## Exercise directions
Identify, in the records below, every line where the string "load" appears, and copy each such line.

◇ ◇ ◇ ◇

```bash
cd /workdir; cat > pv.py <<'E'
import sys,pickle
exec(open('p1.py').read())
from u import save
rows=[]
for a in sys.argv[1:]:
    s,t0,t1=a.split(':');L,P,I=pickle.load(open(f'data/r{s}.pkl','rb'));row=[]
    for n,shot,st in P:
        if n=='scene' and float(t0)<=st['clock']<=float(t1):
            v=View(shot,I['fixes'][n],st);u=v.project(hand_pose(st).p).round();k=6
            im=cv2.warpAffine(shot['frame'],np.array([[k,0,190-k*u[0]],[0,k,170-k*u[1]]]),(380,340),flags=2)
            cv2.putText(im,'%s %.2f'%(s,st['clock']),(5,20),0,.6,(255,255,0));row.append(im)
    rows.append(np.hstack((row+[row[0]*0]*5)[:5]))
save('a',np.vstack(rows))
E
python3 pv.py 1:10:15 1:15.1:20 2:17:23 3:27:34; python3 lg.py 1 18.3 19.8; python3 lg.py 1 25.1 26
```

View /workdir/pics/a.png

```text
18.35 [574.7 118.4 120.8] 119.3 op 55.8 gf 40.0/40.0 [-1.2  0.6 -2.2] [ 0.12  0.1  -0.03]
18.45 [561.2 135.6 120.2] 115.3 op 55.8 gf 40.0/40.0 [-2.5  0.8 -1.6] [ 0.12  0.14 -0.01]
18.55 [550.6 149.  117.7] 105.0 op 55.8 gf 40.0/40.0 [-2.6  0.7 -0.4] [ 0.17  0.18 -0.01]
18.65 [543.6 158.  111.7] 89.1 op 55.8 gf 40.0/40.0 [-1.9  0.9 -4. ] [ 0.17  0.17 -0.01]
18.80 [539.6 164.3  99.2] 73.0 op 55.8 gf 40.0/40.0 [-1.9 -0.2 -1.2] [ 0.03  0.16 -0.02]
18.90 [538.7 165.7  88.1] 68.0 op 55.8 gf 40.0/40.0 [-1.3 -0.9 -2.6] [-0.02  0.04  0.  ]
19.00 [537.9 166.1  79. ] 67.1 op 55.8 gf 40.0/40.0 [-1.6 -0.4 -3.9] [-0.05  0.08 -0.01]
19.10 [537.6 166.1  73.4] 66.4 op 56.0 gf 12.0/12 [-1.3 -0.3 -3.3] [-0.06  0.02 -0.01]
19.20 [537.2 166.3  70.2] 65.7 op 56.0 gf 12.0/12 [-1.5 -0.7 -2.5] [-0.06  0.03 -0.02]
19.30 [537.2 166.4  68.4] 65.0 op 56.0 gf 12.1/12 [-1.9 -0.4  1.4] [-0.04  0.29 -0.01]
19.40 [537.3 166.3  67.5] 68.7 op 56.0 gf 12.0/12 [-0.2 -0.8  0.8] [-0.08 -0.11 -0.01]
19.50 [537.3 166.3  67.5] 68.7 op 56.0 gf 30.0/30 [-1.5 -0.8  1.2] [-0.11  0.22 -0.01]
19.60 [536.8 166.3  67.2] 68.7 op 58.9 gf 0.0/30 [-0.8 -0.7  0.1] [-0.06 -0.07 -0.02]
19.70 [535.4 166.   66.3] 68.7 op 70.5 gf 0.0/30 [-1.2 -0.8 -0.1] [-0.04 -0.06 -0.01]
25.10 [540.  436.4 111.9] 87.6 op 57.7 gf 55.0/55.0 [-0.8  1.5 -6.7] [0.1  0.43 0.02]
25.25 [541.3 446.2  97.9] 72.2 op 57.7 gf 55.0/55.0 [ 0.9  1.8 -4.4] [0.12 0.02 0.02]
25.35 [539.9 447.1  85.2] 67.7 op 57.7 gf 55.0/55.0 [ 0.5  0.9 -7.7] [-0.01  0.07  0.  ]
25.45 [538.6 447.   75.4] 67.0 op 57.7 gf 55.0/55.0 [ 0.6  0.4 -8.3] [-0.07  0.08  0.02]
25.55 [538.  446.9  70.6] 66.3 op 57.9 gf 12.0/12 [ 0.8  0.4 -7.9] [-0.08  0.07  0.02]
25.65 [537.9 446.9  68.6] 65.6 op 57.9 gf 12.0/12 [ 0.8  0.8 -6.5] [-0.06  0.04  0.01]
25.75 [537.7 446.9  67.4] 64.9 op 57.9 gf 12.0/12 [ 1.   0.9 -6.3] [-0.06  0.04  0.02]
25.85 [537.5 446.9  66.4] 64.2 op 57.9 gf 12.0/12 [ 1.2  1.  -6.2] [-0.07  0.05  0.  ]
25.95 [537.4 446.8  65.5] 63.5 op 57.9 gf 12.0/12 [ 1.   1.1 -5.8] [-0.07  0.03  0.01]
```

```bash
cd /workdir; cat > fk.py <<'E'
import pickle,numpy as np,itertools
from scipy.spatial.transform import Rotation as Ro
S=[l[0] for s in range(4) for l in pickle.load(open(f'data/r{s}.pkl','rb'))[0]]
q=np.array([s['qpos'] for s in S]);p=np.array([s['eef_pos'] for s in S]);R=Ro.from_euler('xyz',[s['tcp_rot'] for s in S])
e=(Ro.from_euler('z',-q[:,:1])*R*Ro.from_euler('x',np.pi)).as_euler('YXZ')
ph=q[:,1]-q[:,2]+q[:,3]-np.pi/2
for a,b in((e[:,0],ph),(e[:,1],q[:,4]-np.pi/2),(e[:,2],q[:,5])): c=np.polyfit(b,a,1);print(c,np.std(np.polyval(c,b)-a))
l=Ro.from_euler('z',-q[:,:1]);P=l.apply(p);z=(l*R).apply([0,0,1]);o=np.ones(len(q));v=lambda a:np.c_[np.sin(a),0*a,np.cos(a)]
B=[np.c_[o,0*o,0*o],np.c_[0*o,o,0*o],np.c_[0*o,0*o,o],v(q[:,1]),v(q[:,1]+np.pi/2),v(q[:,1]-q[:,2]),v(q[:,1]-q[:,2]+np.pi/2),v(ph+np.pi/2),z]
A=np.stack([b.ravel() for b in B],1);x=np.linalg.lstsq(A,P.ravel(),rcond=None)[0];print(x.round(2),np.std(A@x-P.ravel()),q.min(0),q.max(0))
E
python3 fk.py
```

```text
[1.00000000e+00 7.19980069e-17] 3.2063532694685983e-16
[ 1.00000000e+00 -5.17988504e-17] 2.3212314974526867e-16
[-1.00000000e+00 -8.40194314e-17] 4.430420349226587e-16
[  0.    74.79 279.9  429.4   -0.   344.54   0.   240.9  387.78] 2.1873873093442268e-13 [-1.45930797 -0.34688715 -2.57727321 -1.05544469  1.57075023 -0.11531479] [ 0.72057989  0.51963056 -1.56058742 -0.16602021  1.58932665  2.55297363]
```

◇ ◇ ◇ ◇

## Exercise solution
    s,t0,t1=a.split(':');L,P,I=pickle.load(open(f'data/r{s}.pkl','rb'));row=[]
S=[l[0] for s in range(4) for l in pickle.load(open(f'data/r{s}.pkl','rb'))[0]]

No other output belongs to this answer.